Also, the expression of fibrillin, a constituent of the extracellular matrix, was induced. Fibrillins form the structural framework of an essential class of extracellular microfibrils that endow dynamic connective tissues with long-range elasticity (25). Their importance is emphasized by the linkage of fibrillin mutations to Marfan syndrome and related connective tissue disorders that are associated with severe cardiovascular, ocular, and skeletal defects (24).

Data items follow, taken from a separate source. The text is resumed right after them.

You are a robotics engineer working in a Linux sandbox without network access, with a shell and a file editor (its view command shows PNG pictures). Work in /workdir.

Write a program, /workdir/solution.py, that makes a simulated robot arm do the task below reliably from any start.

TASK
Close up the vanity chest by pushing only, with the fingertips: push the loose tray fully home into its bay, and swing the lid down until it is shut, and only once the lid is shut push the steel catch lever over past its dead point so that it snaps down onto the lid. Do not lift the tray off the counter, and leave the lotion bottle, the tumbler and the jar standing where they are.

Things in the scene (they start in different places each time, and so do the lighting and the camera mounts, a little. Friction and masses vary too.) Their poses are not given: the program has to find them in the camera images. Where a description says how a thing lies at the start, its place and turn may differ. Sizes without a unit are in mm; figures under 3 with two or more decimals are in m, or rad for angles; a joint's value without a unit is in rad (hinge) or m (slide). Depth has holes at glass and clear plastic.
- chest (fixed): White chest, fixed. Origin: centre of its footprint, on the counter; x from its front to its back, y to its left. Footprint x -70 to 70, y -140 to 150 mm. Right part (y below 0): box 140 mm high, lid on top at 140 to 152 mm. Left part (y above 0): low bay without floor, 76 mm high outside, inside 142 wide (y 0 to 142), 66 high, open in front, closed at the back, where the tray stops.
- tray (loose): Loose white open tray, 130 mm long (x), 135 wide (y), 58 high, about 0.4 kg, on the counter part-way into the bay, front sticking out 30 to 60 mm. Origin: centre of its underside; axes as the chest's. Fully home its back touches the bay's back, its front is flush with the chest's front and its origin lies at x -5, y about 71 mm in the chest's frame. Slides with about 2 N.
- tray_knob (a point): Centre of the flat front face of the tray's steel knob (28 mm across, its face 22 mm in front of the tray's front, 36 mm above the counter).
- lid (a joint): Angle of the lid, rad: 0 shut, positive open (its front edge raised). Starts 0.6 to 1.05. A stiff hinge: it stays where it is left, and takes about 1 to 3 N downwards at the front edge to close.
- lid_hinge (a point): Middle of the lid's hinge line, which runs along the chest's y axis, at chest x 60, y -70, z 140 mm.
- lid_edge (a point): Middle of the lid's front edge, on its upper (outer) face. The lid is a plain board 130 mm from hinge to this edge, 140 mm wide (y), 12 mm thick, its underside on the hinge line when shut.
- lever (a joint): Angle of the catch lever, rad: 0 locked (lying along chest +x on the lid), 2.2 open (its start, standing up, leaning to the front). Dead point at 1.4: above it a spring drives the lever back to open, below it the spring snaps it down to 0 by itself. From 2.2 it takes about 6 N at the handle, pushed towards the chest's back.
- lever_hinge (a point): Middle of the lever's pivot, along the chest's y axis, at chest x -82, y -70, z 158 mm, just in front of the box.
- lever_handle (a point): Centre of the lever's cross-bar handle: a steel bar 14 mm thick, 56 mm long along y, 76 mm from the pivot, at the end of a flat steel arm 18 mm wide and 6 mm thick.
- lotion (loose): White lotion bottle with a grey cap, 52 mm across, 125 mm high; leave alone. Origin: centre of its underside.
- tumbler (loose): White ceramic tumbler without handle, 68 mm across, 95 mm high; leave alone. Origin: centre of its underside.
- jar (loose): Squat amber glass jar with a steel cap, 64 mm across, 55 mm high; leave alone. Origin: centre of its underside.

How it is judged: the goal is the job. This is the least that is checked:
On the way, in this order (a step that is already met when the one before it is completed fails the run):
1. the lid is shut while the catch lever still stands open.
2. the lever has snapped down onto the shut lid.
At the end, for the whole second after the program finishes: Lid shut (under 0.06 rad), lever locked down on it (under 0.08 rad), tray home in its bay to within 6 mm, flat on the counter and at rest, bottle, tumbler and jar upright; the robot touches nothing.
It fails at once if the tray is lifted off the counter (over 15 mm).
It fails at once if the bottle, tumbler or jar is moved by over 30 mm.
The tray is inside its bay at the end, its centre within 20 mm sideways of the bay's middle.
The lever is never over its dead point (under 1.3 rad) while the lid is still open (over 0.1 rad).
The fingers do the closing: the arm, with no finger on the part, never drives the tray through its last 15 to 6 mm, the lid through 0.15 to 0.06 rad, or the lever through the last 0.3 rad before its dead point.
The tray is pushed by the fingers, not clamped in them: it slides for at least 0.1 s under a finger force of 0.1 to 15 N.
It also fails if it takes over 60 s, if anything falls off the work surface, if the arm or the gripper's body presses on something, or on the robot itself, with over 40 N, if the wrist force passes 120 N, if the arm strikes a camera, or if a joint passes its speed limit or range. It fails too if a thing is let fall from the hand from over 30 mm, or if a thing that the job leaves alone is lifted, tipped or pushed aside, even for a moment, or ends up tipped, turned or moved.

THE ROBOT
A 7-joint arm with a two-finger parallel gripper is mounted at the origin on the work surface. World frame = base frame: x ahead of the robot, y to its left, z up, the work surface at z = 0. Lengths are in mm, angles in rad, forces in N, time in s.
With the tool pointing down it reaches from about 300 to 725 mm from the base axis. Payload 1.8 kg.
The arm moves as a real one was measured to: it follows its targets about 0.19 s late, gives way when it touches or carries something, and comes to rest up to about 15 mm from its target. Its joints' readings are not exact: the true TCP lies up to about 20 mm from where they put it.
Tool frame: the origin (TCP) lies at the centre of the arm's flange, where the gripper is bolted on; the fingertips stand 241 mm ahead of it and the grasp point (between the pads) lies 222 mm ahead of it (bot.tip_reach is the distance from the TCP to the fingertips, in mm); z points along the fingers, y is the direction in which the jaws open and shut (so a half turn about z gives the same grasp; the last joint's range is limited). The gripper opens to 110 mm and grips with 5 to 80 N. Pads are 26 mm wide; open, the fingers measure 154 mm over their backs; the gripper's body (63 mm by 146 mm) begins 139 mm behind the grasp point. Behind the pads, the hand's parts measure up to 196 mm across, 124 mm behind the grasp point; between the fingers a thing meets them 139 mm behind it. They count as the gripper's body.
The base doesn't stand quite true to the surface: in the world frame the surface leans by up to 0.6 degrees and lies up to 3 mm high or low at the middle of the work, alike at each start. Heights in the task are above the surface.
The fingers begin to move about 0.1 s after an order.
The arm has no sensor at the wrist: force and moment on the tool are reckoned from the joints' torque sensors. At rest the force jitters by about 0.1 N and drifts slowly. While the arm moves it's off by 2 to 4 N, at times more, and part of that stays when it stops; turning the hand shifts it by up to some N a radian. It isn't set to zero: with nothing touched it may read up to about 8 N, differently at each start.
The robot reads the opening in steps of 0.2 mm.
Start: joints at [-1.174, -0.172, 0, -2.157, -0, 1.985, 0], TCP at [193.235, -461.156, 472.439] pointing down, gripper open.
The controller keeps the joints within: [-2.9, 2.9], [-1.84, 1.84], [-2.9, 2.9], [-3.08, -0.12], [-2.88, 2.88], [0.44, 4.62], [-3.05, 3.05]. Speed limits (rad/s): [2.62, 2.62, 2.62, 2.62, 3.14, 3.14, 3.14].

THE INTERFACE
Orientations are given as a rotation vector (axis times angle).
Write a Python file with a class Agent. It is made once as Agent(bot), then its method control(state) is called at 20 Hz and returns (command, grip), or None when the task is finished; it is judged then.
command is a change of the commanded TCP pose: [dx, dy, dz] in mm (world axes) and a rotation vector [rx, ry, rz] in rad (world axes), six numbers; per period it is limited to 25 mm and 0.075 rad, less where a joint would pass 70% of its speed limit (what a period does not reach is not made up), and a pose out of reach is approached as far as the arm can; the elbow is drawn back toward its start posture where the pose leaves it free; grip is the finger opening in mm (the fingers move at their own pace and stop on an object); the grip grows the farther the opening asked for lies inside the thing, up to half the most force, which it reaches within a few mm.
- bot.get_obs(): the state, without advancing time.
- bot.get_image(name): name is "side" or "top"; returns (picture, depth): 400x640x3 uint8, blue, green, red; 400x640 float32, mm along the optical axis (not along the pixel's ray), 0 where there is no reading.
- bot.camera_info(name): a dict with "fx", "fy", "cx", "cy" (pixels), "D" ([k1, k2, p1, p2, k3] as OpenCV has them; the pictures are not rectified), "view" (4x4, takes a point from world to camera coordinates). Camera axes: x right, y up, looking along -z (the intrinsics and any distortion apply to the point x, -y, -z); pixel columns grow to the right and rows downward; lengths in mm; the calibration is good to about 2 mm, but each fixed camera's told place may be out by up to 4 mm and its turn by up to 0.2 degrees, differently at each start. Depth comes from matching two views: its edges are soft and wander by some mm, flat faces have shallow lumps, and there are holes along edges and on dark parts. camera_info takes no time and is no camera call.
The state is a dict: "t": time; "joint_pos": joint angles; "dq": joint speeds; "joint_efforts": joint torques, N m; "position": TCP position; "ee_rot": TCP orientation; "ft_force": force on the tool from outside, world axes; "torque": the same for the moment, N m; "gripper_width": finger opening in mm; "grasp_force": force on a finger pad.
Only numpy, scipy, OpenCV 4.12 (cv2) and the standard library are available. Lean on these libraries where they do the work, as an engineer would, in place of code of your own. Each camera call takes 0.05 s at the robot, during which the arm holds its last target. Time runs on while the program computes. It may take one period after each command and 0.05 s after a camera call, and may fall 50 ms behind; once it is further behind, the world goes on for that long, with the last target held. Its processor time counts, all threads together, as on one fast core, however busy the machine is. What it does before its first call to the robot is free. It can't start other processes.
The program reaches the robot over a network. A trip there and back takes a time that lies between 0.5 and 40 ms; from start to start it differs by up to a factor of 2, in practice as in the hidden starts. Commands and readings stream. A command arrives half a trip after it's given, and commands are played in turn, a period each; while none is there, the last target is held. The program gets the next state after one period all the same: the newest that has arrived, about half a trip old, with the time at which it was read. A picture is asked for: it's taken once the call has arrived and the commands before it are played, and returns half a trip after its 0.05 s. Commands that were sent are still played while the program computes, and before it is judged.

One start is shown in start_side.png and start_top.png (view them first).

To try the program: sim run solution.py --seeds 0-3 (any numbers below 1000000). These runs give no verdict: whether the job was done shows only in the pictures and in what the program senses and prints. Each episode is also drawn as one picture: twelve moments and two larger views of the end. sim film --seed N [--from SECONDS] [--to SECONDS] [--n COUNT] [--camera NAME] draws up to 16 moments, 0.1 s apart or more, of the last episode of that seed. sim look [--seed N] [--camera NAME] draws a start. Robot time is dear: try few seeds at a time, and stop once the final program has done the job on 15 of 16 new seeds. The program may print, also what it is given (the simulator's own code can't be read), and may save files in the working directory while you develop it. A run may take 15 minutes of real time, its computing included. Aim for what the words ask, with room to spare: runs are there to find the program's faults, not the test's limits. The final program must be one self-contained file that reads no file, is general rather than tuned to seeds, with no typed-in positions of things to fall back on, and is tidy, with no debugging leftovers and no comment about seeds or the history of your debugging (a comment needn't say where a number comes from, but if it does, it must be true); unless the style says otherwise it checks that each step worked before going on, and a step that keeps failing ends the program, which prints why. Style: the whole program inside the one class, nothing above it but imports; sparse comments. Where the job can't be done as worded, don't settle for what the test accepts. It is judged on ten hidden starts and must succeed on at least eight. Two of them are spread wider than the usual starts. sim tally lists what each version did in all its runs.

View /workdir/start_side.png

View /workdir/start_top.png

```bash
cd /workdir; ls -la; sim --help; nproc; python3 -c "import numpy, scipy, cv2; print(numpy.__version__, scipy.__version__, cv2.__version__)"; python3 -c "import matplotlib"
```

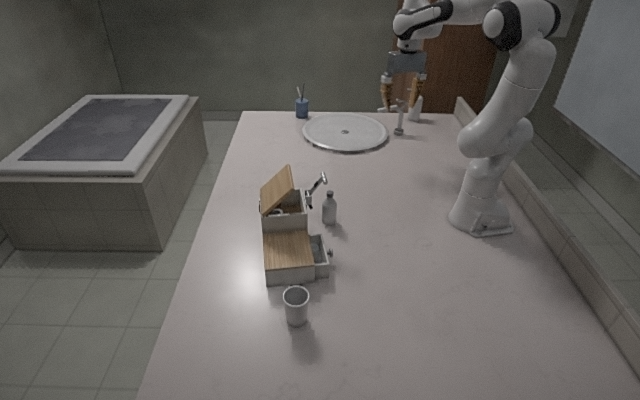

Increased expression of the syndecan family following MI indicates a role for these transmembranous proteoglycans in the postischemic heart. The expression of syndecan-3 was significantly increased after MI on our arrays, and Northern blotting showed an upregulation of all four members of the family. Western blotting furthermore, showed a 64% increase in syndecan-3 and a 72% increase in syndecan-4 protein levels, which were found to be statistically significant. We chose to measure the protein levels of syndecan-3 because of its relatively strong mRNA expression in cardiac tissue and of syndecan-4 because we consider it interesting in the context of myocardial remodeling, particularly since it is found in cardiomyocytes. The increases in the transmembranous proteins syndecan-3 and syndecan-4 were most likely higher in the membrane of syndecan producing cells than measured in whole tissue. Such upregulation of the syndecans in the noninfarcted area after MI has not previously been reported. However, one study (19) showed that a rapid increase in syndecan-1 and -4 gene expression occurred in the ischemic region of the heart, and recently plasma levels of syndecan-4 were found to be elevated in patients with acute MI (16).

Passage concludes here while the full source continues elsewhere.